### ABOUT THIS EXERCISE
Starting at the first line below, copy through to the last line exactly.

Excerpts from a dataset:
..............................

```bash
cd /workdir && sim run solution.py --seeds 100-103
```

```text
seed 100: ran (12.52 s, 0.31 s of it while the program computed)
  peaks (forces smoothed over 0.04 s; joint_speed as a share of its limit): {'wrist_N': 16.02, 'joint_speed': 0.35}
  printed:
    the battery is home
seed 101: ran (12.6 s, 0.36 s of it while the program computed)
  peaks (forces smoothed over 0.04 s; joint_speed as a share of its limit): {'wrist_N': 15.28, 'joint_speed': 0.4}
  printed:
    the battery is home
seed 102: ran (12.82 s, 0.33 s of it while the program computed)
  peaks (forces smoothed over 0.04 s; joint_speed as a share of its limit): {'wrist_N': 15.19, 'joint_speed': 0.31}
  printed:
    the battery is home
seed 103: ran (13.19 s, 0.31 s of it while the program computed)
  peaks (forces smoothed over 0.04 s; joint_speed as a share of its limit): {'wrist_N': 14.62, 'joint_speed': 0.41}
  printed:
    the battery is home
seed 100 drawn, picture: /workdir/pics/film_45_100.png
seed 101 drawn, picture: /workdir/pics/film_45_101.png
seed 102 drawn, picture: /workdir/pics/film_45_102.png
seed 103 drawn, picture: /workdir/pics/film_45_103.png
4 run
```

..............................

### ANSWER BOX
```bash
cd /workdir && sim run solution.py --seeds 100-103
```

```text
seed 100: ran (12.52 s, 0.31 s of it while the program computed)
  peaks (forces smoothed over 0.04 s; joint_speed as a share of its limit): {'wrist_N': 16.02, 'joint_speed': 0.35}
  printed:
    the battery is home
seed 101: ran (12.6 s, 0.36 s of it while the program computed)
  peaks (forces smoothed over 0.04 s; joint_speed as a share of its limit): {'wrist_N': 15.28, 'joint_speed': 0.4}
  printed:
    the battery is home
seed 102: ran (12.82 s, 0.33 s of it while the program computed)
  peaks (forces smoothed over 0.04 s; joint_speed as a share of its limit): {'wrist_N': 15.19, 'joint_speed': 0.31}
  printed:
    the battery is home
seed 103: ran (13.19 s, 0.31 s of it while the program computed)
  peaks (forces smoothed over 0.04 s; joint_speed as a share of its limit): {'wrist_N': 14.62, 'joint_speed': 0.41}
  printed:
    the battery is home
seed 100 drawn, picture: /workdir/pics/film_45_100.png
seed 101 drawn, picture: /workdir/pics/film_45_101.png
seed 102 drawn, picture: /workdir/pics/film_45_102.png
seed 103 drawn, picture: /workdir/pics/film_45_103.png
4 run
```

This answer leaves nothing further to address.